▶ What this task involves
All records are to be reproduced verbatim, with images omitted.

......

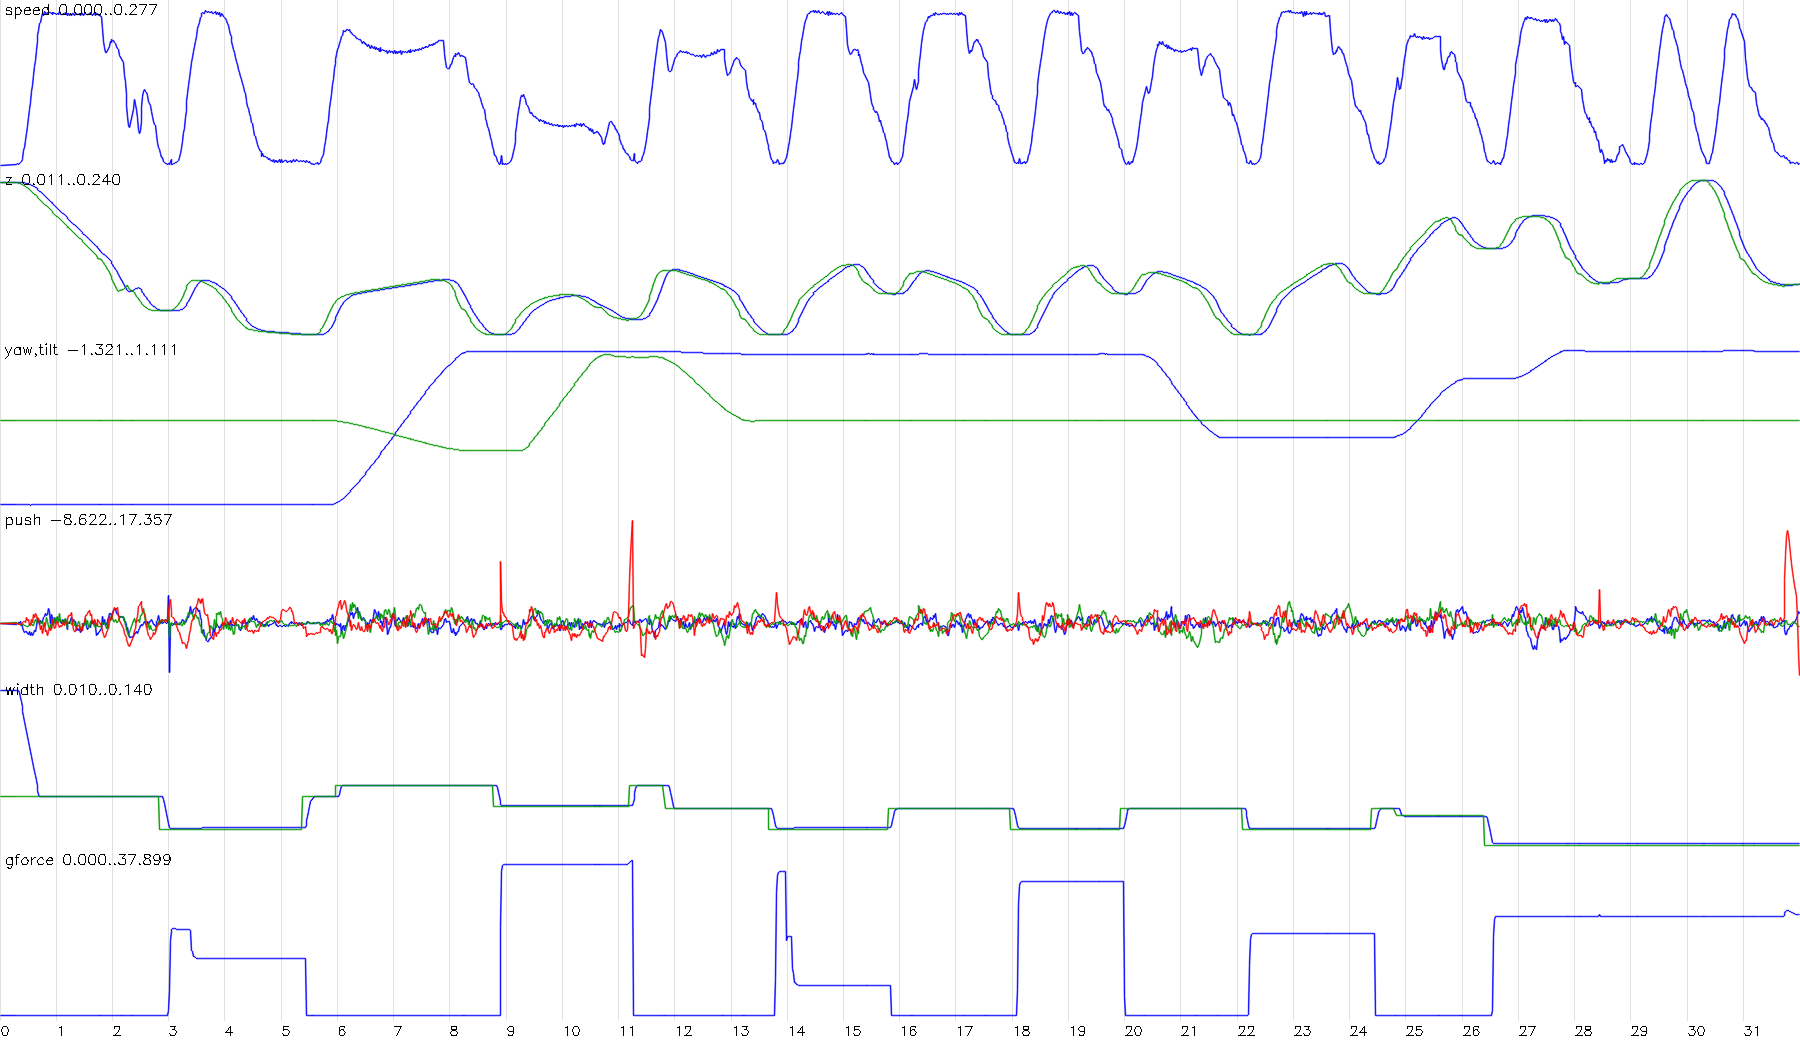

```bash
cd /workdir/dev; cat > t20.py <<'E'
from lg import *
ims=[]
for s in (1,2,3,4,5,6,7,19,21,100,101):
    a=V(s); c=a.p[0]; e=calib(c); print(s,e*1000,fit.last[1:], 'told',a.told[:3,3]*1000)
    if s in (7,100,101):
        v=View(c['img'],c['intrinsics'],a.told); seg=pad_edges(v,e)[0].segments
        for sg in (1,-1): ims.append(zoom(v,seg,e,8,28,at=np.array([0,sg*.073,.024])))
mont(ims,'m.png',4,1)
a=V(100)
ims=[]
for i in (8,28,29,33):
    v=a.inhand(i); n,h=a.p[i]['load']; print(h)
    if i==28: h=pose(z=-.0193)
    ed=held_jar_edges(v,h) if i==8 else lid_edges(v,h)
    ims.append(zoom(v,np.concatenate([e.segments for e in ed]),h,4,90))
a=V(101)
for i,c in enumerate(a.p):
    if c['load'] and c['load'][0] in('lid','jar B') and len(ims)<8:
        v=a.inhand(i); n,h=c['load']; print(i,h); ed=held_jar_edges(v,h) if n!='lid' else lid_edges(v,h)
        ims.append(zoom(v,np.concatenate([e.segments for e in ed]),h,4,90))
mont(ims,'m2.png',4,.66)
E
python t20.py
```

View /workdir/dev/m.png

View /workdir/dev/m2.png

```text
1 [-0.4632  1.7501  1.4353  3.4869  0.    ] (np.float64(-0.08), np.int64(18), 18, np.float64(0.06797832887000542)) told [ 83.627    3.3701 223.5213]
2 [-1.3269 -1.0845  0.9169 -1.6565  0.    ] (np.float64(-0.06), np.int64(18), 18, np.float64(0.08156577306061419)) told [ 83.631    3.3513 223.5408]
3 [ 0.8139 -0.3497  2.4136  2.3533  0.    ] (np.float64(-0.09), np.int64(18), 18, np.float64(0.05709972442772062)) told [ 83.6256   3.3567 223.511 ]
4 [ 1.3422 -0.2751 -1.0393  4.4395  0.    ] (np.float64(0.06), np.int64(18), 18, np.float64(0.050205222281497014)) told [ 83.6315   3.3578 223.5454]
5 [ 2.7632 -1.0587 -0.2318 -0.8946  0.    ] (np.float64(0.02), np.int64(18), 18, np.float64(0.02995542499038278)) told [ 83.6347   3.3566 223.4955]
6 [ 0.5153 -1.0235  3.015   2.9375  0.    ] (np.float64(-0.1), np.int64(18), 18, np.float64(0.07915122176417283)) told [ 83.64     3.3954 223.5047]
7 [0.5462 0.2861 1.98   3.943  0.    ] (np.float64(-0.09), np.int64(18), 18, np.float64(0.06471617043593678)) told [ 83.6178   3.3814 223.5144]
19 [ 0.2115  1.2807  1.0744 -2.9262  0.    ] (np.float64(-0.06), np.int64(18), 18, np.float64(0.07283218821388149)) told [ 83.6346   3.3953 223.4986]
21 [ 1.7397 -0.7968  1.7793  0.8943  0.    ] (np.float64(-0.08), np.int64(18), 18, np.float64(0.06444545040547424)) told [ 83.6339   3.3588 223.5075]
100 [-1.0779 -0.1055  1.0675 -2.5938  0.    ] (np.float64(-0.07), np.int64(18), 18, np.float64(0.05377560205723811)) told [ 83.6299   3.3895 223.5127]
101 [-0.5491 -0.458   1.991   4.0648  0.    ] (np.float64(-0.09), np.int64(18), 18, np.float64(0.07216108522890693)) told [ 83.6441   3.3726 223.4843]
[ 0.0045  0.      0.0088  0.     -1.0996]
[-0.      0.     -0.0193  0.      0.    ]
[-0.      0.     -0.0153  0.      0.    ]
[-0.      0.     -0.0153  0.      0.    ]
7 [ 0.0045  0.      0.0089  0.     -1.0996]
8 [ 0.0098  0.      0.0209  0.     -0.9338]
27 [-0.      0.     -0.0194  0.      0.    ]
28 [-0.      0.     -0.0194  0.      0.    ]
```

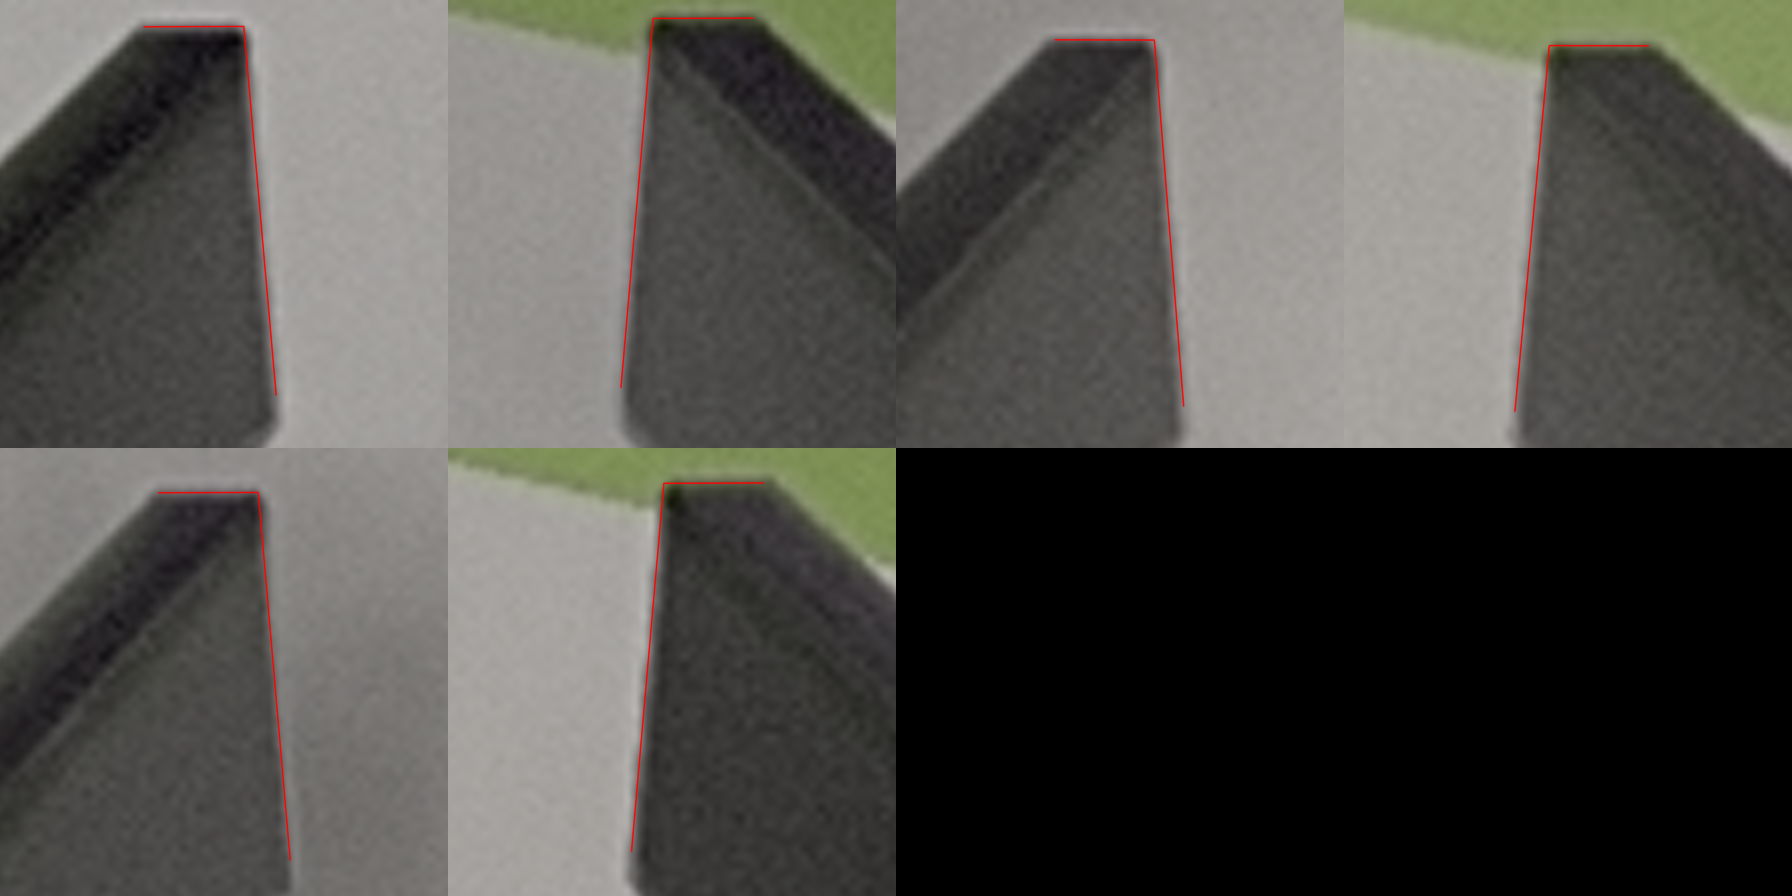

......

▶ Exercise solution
```bash
cd /workdir/dev; cat > t20.py <<'E'
from lg import *
ims=[]
for s in (1,2,3,4,5,6,7,19,21,100,101):
    a=V(s); c=a.p[0]; e=calib(c); print(s,e*1000,fit.last[1:], 'told',a.told[:3,3]*1000)
    if s in (7,100,101):
        v=View(c['img'],c['intrinsics'],a.told); seg=pad_edges(v,e)[0].segments
        for sg in (1,-1): ims.append(zoom(v,seg,e,8,28,at=np.array([0,sg*.073,.024])))
mont(ims,'m.png',4,1)
a=V(100)
ims=[]
for i in (8,28,29,33):
    v=a.inhand(i); n,h=a.p[i]['load']; print(h)
    if i==28: h=pose(z=-.0193)
    ed=held_jar_edges(v,h) if i==8 else lid_edges(v,h)
    ims.append(zoom(v,np.concatenate([e.segments for e in ed]),h,4,90))
a=V(101)
for i,c in enumerate(a.p):
    if c['load'] and c['load'][0] in('lid','jar B') and len(ims)<8:
        v=a.inhand(i); n,h=c['load']; print(i,h); ed=held_jar_edges(v,h) if n!='lid' else lid_edges(v,h)
        ims.append(zoom(v,np.concatenate([e.segments for e in ed]),h,4,90))
mont(ims,'m2.png',4,.66)
E
python t20.py
```

View /workdir/dev/m.png

View /workdir/dev/m2.png

```text
1 [-0.4632  1.7501  1.4353  3.4869  0.    ] (np.float64(-0.08), np.int64(18), 18, np.float64(0.06797832887000542)) told [ 83.627    3.3701 223.5213]
2 [-1.3269 -1.0845  0.9169 -1.6565  0.    ] (np.float64(-0.06), np.int64(18), 18, np.float64(0.08156577306061419)) told [ 83.631    3.3513 223.5408]
3 [ 0.8139 -0.3497  2.4136  2.3533  0.    ] (np.float64(-0.09), np.int64(18), 18, np.float64(0.05709972442772062)) told [ 83.6256   3.3567 223.511 ]
4 [ 1.3422 -0.2751 -1.0393  4.4395  0.    ] (np.float64(0.06), np.int64(18), 18, np.float64(0.050205222281497014)) told [ 83.6315   3.3578 223.5454]
5 [ 2.7632 -1.0587 -0.2318 -0.8946  0.    ] (np.float64(0.02), np.int64(18), 18, np.float64(0.02995542499038278)) told [ 83.6347   3.3566 223.4955]
6 [ 0.5153 -1.0235  3.015   2.9375  0.    ] (np.float64(-0.1), np.int64(18), 18, np.float64(0.07915122176417283)) told [ 83.64     3.3954 223.5047]
7 [0.5462 0.2861 1.98   3.943  0.    ] (np.float64(-0.09), np.int64(18), 18, np.float64(0.06471617043593678)) told [ 83.6178   3.3814 223.5144]
19 [ 0.2115  1.2807  1.0744 -2.9262  0.    ] (np.float64(-0.06), np.int64(18), 18, np.float64(0.07283218821388149)) told [ 83.6346   3.3953 223.4986]
21 [ 1.7397 -0.7968  1.7793  0.8943  0.    ] (np.float64(-0.08), np.int64(18), 18, np.float64(0.06444545040547424)) told [ 83.6339   3.3588 223.5075]
100 [-1.0779 -0.1055  1.0675 -2.5938  0.    ] (np.float64(-0.07), np.int64(18), 18, np.float64(0.05377560205723811)) told [ 83.6299   3.3895 223.5127]
101 [-0.5491 -0.458   1.991   4.0648  0.    ] (np.float64(-0.09), np.int64(18), 18, np.float64(0.07216108522890693)) told [ 83.6441   3.3726 223.4843]
[ 0.0045  0.      0.0088  0.     -1.0996]
[-0.      0.     -0.0193  0.      0.    ]
[-0.      0.     -0.0153  0.      0.    ]
[-0.      0.     -0.0153  0.      0.    ]
7 [ 0.0045  0.      0.0089  0.     -1.0996]
8 [ 0.0098  0.      0.0209  0.     -0.9338]
27 [-0.      0.     -0.0194  0.      0.    ]
28 [-0.      0.     -0.0194  0.      0.    ]
```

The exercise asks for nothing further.